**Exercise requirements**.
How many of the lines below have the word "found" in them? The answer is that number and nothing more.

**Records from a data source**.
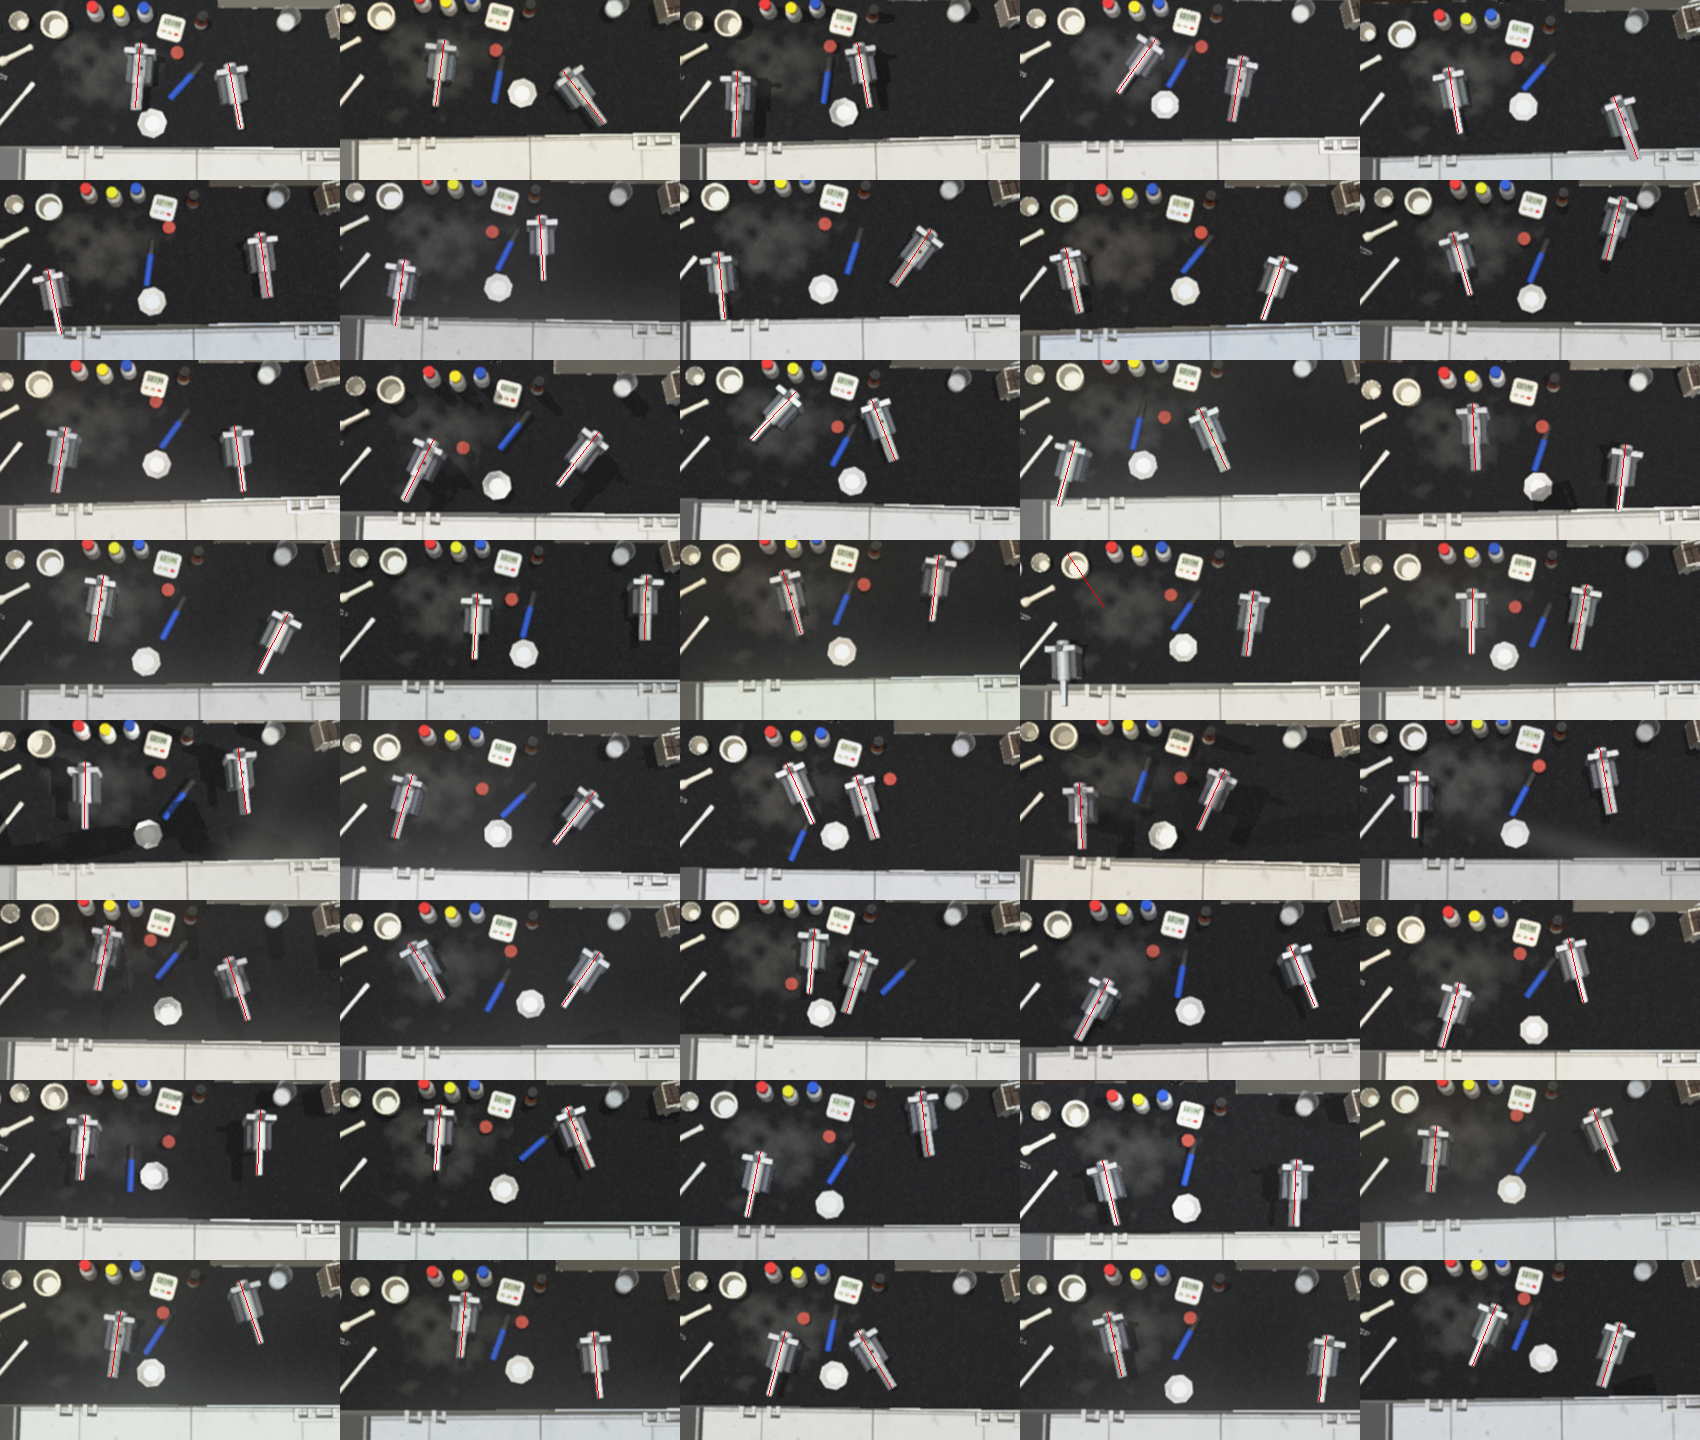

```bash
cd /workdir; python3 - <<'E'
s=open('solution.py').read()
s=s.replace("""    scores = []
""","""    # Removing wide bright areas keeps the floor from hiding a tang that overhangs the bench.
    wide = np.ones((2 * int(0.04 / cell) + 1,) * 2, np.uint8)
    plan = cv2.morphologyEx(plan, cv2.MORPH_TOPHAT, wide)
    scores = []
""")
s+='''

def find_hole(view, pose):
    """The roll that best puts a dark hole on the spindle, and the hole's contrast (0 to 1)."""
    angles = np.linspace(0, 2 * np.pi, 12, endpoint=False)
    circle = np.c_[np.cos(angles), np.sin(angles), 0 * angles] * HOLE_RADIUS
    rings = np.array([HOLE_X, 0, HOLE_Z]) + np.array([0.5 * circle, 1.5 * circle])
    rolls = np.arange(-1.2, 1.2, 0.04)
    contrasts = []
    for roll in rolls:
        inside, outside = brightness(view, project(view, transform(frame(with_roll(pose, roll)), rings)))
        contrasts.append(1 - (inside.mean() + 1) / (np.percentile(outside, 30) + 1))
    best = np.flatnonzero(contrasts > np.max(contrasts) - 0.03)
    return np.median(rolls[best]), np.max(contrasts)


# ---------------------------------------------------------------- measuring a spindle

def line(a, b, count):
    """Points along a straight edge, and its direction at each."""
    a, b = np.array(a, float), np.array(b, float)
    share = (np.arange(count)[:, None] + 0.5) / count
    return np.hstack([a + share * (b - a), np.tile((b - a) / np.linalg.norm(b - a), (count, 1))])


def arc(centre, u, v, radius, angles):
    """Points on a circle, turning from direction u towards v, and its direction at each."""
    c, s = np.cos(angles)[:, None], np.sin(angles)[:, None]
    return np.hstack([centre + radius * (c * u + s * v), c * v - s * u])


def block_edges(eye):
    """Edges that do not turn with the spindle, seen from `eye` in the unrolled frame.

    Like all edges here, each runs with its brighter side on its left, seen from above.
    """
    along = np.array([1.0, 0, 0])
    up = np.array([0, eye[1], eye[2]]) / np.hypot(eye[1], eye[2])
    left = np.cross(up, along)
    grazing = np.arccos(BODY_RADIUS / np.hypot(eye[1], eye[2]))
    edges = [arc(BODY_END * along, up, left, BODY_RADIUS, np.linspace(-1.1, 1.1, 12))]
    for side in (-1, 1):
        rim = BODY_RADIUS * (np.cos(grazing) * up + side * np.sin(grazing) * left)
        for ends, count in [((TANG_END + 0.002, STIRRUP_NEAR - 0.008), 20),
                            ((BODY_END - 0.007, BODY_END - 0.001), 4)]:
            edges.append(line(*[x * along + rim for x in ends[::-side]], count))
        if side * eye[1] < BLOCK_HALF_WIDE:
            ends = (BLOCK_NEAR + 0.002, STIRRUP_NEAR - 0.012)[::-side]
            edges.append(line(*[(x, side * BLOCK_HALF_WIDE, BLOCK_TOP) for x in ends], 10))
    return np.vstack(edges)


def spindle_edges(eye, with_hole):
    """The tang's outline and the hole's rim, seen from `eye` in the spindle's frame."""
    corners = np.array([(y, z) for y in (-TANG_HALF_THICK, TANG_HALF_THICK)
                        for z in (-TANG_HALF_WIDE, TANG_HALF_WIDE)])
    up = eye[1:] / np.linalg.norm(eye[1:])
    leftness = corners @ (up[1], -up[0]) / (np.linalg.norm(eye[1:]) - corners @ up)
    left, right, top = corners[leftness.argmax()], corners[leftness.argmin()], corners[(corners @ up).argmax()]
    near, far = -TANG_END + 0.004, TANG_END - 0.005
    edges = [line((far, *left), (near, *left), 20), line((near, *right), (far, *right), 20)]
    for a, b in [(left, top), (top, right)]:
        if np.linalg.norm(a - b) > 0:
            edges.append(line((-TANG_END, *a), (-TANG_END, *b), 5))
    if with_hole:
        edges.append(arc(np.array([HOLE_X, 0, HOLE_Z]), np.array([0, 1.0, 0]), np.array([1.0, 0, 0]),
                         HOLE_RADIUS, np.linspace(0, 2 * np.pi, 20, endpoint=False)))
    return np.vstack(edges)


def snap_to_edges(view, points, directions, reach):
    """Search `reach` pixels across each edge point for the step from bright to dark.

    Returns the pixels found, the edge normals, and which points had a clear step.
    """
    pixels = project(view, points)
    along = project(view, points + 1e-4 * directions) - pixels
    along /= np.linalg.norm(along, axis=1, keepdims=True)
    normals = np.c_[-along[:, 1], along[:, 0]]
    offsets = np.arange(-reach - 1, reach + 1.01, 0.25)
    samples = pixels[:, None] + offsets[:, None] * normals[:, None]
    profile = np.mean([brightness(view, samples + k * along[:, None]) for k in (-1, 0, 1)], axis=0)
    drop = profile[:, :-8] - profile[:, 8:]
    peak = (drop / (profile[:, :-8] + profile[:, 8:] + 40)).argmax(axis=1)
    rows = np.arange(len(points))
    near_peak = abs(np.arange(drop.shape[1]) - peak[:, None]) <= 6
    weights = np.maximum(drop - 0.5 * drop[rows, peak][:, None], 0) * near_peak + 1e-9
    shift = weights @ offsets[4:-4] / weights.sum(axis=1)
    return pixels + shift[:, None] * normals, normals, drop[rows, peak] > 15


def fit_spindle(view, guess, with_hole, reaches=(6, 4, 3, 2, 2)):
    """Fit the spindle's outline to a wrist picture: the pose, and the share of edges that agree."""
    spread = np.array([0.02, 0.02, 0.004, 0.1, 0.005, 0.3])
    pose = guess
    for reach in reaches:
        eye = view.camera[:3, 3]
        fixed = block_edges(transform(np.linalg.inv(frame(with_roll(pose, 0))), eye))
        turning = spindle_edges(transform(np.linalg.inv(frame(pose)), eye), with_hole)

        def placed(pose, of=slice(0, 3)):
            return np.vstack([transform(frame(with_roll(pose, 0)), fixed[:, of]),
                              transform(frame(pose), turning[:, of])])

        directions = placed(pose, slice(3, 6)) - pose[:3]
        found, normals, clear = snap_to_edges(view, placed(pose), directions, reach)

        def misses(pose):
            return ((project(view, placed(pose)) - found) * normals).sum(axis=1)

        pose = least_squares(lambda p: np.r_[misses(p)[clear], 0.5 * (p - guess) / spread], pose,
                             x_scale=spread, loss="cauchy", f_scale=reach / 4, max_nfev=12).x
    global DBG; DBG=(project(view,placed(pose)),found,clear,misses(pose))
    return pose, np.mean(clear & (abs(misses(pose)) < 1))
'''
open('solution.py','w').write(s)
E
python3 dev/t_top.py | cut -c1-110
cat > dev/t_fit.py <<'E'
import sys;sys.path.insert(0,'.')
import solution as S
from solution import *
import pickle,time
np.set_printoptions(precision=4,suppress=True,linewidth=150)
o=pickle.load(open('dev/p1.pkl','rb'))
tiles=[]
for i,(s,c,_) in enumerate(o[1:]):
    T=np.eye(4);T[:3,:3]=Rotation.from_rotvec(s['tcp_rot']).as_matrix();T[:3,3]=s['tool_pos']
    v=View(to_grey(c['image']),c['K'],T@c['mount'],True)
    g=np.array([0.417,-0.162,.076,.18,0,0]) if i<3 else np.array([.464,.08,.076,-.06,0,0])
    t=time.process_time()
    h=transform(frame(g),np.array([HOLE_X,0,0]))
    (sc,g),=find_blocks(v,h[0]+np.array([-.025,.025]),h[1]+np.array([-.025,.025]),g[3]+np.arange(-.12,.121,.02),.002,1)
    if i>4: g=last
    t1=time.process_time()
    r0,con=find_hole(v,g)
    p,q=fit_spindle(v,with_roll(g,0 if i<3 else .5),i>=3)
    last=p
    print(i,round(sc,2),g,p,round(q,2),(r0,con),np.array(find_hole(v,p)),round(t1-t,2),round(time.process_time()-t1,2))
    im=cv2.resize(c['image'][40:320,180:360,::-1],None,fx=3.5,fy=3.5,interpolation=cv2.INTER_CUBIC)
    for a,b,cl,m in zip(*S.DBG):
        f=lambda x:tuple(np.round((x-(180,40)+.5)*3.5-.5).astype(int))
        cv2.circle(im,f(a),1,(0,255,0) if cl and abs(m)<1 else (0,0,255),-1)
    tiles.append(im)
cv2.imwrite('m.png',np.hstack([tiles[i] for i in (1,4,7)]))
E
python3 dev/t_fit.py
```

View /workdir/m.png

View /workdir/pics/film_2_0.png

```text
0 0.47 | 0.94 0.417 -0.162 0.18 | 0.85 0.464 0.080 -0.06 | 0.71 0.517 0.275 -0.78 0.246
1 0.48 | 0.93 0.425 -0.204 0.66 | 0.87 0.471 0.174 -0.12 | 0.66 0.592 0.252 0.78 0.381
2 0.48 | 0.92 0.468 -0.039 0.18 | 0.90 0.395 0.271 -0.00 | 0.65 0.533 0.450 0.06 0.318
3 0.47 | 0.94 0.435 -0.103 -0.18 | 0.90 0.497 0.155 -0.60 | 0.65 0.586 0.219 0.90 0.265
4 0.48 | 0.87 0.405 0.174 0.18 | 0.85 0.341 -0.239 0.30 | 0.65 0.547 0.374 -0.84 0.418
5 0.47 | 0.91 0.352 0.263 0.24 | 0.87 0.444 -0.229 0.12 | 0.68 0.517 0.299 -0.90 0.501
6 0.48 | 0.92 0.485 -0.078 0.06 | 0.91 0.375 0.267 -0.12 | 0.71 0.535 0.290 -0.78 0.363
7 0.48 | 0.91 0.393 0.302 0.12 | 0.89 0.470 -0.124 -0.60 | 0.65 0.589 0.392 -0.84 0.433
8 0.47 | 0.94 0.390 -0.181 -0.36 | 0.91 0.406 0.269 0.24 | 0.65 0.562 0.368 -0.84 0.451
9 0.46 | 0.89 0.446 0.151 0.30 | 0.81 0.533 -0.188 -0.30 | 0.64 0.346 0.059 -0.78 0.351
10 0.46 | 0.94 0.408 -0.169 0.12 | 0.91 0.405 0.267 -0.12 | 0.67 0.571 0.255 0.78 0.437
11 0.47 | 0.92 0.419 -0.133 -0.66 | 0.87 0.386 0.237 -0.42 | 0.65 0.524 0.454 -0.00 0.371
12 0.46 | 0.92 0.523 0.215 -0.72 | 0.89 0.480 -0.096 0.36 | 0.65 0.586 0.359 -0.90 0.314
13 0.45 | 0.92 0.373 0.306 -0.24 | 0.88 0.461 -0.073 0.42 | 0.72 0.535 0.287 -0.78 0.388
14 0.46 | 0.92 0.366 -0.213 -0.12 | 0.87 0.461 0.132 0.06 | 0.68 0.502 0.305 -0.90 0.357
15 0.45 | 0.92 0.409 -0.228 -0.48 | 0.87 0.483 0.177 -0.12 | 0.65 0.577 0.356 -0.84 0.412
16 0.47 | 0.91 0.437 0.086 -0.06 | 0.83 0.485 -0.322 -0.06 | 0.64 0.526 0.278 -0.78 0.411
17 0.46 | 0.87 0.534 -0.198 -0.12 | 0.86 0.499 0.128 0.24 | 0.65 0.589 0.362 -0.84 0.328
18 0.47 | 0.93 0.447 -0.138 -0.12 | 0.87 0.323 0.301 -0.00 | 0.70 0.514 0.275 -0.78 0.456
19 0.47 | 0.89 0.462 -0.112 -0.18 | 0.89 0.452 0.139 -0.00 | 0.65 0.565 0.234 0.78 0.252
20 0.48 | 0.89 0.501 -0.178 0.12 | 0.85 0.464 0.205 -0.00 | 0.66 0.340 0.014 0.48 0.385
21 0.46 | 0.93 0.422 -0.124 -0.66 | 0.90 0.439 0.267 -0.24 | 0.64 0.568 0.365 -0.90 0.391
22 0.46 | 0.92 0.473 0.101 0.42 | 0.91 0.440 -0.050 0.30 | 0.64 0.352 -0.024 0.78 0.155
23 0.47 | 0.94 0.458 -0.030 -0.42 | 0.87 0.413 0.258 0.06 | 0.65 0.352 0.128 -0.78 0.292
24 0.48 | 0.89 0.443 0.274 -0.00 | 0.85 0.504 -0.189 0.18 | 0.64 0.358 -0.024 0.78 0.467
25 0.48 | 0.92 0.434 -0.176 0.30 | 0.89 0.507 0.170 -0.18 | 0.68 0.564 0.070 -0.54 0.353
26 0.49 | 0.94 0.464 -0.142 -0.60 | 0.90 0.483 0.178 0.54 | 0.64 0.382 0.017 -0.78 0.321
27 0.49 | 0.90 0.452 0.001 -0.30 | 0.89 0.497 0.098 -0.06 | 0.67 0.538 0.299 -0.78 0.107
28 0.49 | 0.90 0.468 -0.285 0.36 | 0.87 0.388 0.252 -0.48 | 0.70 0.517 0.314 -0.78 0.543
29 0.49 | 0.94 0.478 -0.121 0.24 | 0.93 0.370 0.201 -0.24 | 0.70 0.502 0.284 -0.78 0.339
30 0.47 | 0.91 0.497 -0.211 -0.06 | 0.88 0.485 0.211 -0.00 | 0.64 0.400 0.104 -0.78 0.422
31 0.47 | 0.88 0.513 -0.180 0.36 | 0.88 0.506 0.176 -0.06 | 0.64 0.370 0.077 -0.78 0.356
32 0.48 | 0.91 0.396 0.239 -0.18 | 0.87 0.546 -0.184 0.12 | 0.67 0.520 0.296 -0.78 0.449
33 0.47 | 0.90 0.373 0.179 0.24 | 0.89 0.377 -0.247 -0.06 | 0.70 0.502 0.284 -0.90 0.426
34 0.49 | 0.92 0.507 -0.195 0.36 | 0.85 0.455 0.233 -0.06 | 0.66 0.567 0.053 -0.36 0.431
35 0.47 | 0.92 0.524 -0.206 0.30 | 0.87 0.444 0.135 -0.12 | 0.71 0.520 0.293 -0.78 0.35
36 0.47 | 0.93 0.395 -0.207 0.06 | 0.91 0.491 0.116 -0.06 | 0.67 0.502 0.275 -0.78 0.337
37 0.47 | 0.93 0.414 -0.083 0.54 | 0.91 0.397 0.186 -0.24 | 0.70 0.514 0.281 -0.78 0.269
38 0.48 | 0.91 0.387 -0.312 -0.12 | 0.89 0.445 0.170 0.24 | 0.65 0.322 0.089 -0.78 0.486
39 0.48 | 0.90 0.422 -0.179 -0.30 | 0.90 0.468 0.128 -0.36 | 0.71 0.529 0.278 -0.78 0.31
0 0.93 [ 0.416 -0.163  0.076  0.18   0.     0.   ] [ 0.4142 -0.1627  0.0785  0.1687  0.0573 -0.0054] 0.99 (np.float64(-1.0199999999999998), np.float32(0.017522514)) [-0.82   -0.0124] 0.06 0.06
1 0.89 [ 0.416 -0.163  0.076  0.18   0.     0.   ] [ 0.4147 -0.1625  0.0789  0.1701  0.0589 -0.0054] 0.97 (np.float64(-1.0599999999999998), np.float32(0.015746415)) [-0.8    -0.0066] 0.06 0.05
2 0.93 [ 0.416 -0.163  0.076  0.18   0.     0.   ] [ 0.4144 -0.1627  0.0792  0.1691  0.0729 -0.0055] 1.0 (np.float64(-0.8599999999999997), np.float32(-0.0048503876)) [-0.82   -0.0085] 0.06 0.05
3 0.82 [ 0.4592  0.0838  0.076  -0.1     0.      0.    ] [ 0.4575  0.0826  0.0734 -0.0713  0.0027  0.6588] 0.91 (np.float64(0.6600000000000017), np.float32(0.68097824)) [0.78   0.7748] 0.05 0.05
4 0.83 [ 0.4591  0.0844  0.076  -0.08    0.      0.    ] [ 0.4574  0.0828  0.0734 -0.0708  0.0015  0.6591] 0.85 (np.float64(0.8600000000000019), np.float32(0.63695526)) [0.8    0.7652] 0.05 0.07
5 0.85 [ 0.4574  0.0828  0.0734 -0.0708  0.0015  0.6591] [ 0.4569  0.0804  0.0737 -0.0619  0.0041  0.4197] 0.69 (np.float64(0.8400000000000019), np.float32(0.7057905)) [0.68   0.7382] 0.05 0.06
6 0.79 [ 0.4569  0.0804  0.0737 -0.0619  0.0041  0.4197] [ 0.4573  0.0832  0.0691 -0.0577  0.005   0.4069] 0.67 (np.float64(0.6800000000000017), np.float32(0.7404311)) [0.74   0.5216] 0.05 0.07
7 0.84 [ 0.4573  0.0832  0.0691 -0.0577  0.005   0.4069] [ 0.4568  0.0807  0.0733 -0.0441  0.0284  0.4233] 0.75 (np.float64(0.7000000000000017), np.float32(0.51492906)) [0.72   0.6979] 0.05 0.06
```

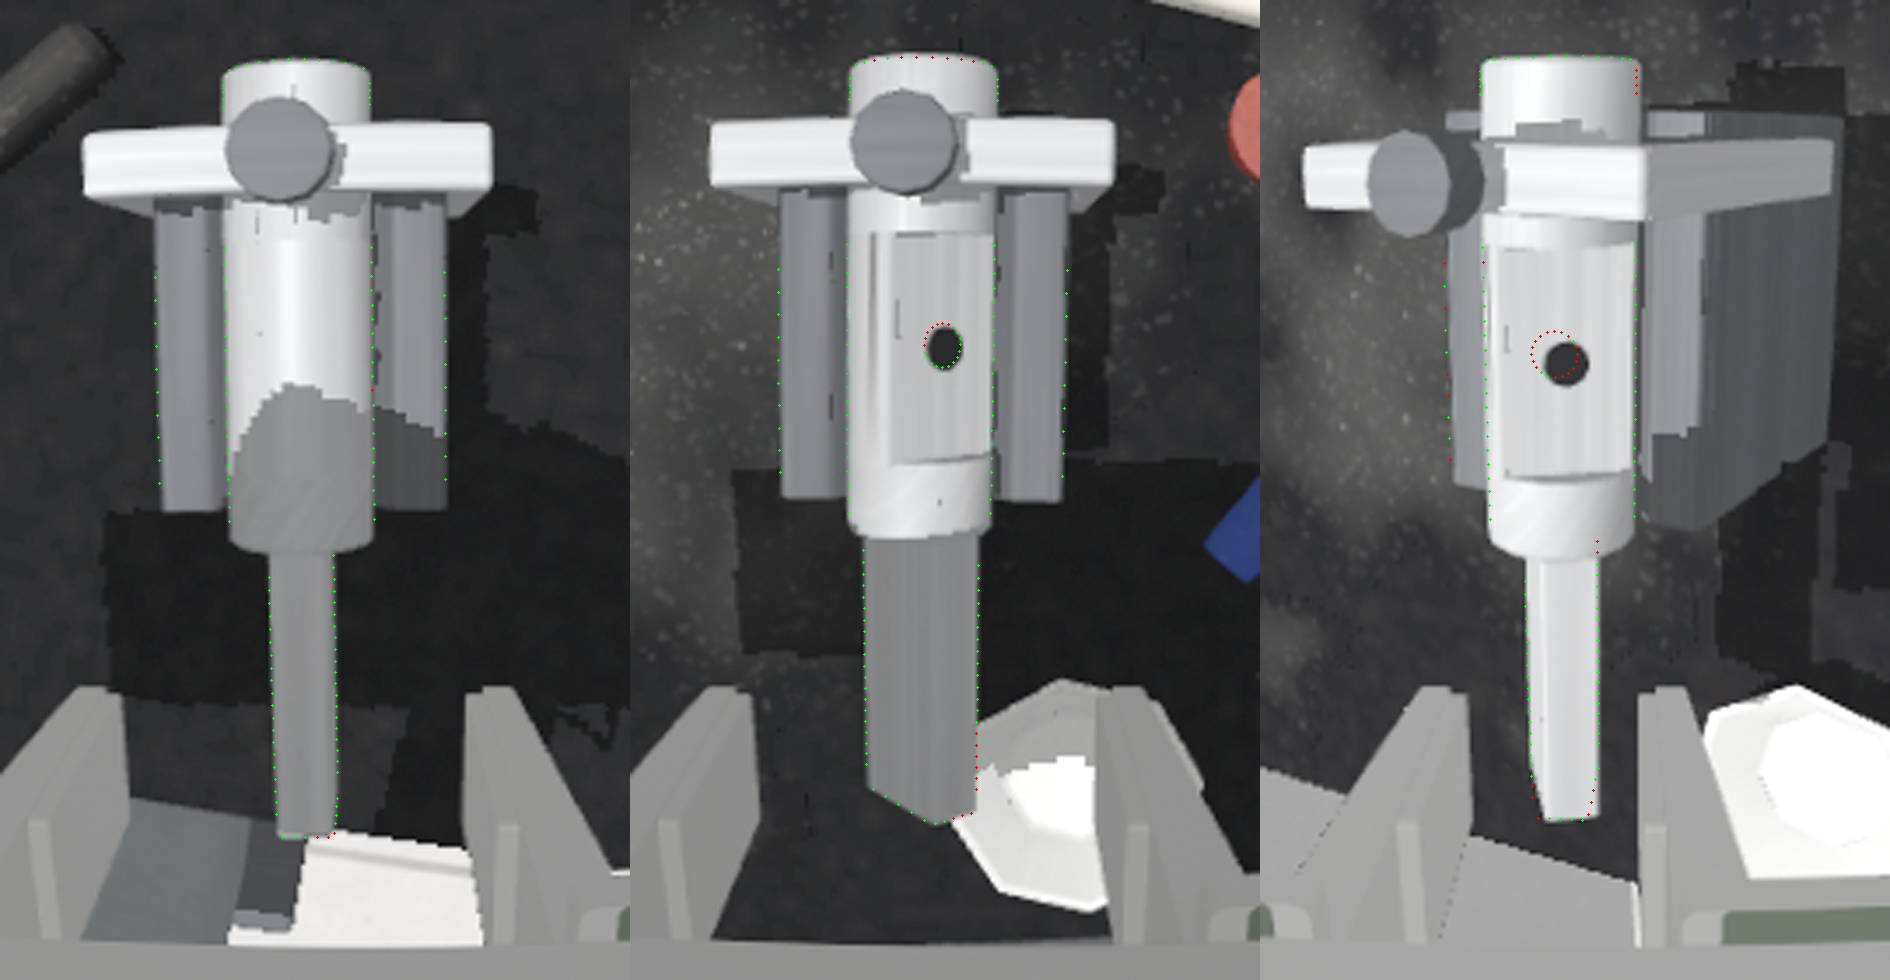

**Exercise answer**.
4